4. Most of the science contained in the GM dossiers is strictly non- replicable, and may therefore be fraudulent. There is no way of knowing, since the GM corporations routinely block genuinely independent research by refusing to supply GM reference materials, seeds and meal for bona fide researchers and laboratories. So experiments cannot be replicated or improved, data sets and results cannot be checked, and conclusions cannot be questioned. This is an affront to scientific ethics, and yet the regulators and the advisory bodies refuse to do anything about it. Nobody -- not even EFSA -- should ever accept experiments which cannot be repeated and results that cannot be verified.
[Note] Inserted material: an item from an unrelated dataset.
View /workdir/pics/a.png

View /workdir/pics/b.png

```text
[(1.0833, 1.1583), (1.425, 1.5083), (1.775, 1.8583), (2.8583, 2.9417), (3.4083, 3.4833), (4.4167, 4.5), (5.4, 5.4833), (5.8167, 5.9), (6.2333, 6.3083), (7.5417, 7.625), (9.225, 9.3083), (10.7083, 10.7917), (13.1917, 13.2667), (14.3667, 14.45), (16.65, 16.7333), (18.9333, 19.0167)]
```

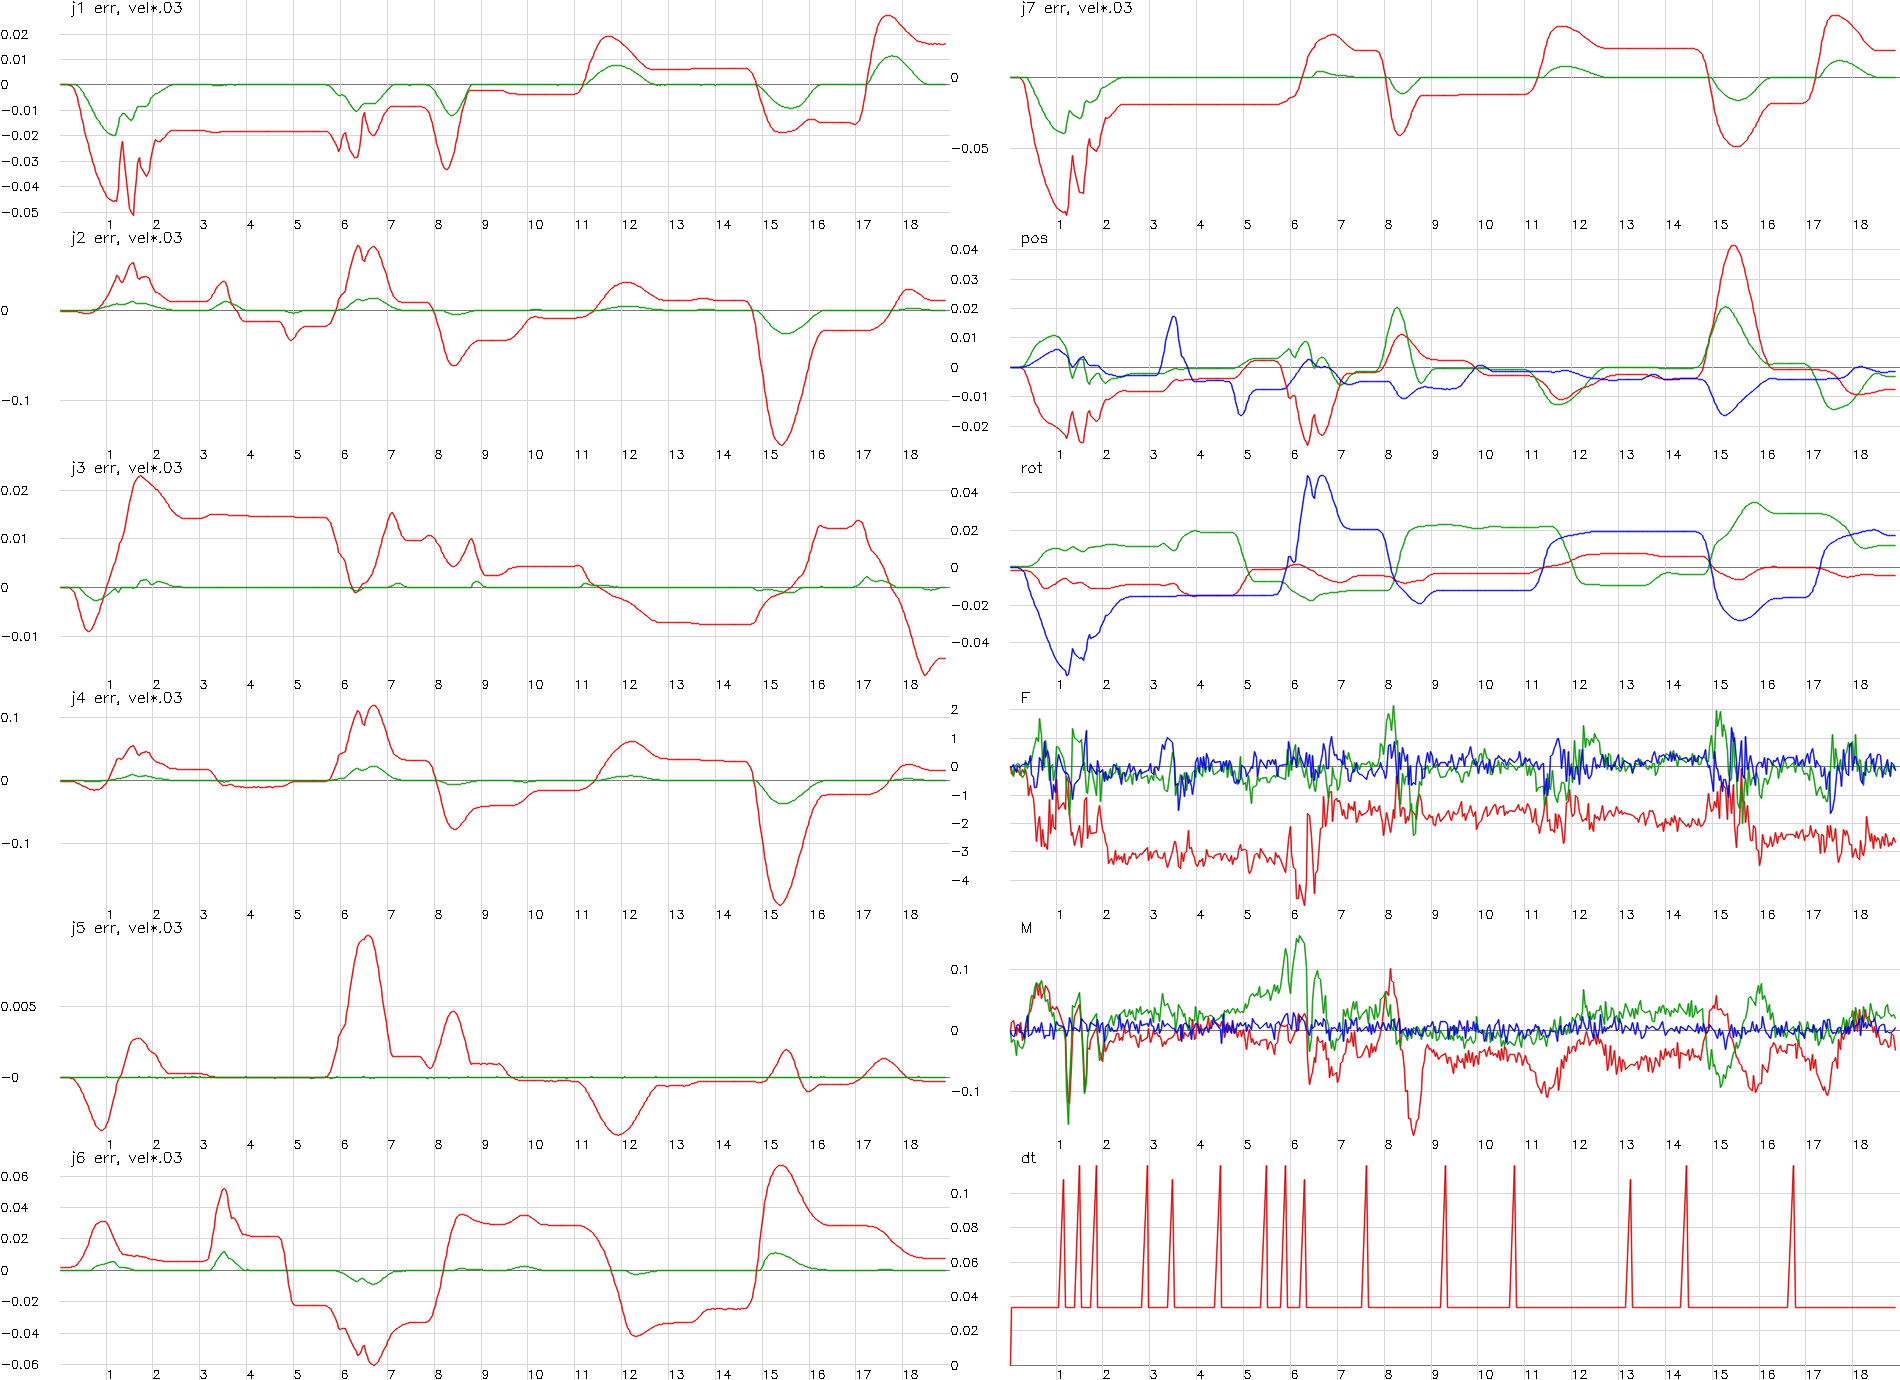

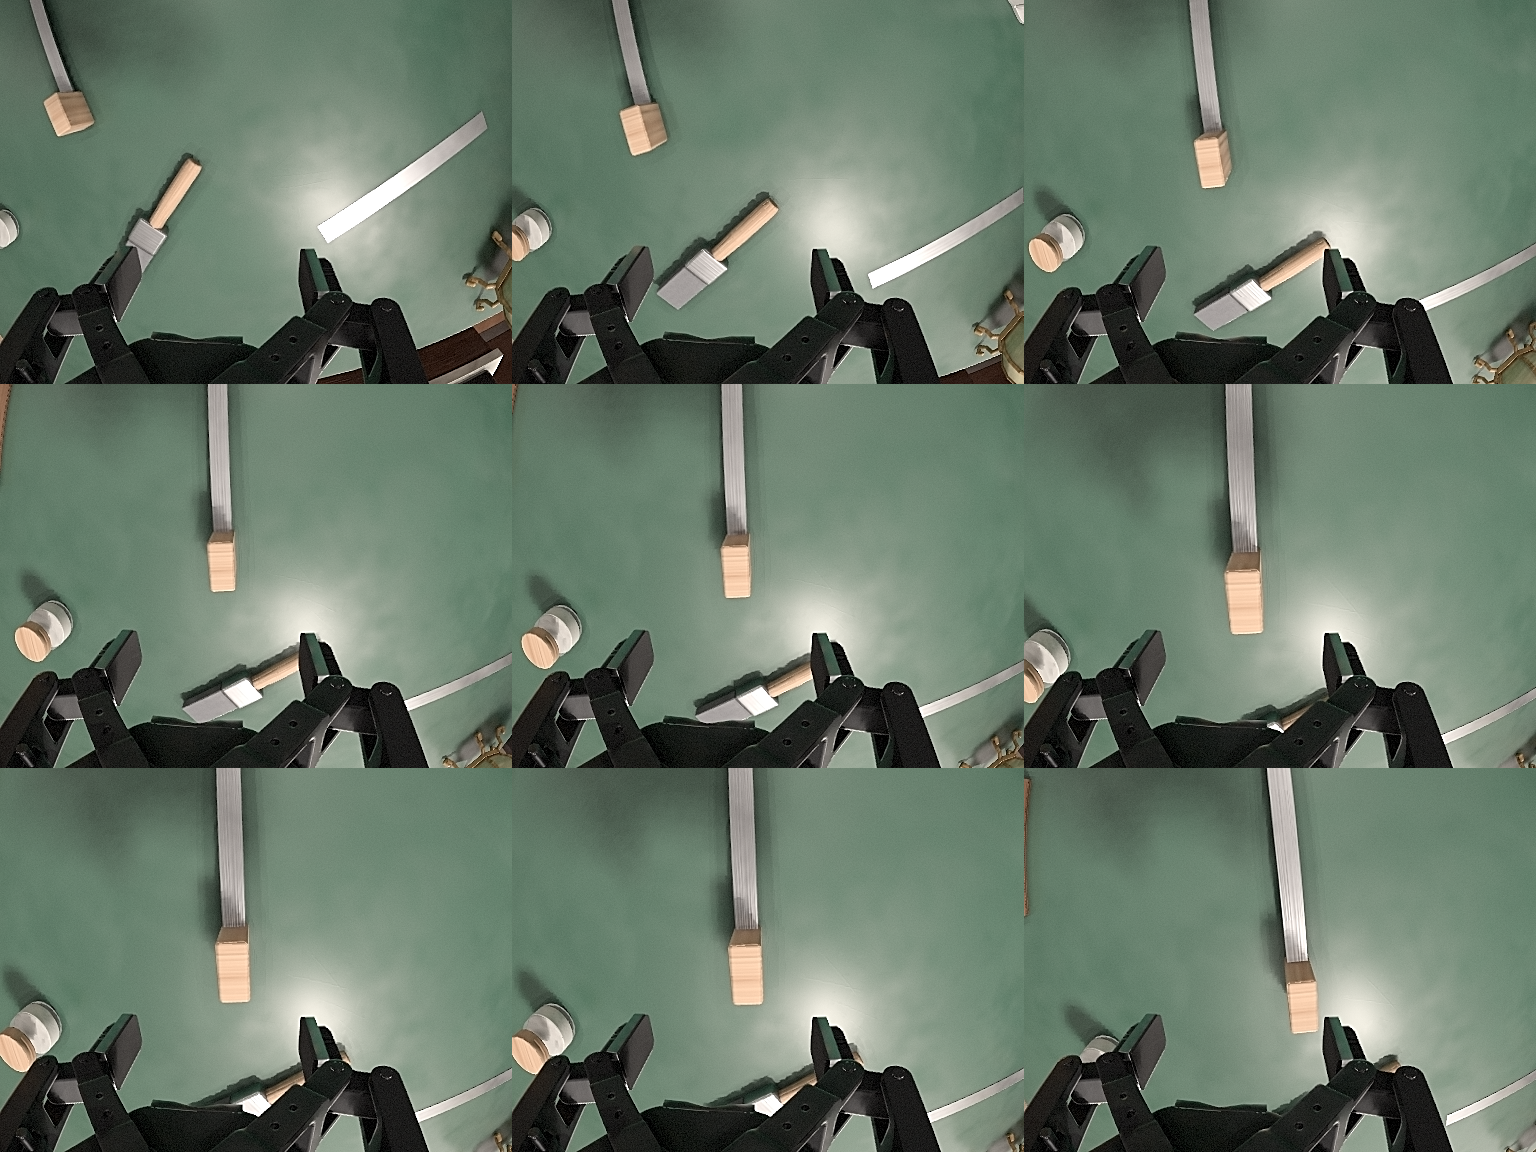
5. A considerable amount of the effort that goes into the production of GM dossiers and supporting material is devoted to proving that a GM variety is 'substantially equivalent' to the non-GN variety from which it was bred. This is a nonsensical and meaningless term which has no scientific validity -- and yet the regulators and the advisory bodies believe in it as an article of faith.

Having examined the workings of EFSA, and its decisions, for some years, I am convinced that its processes are deeply flawed, that it examines and approves much science that could well be fraudulent, and that its conclusions are often at fault. NGOs have accused EFSA's GM Panel on more than one occasion of placing the public at risk, and of criminal negligence. It appears to have forgotten that the key Directives to which it is supposed to work have enshrined within them the application of the Precautionary Principle.

Perhaps, dear Editor, you assume that EFSA operates in a state of scientific grace and that Commissioner Dimas is involved in grubby politics, bowing under pressure from an ill-informed and emotional public? Think again. Commissioner Dimas has perhaps stumbled upon something many of us have known for a very long time -- that the EFSA advice he receives is not worth the paper it is written on. If EFSA wants to convince us otherwise, it had better start now, by addressing the five issues raised above.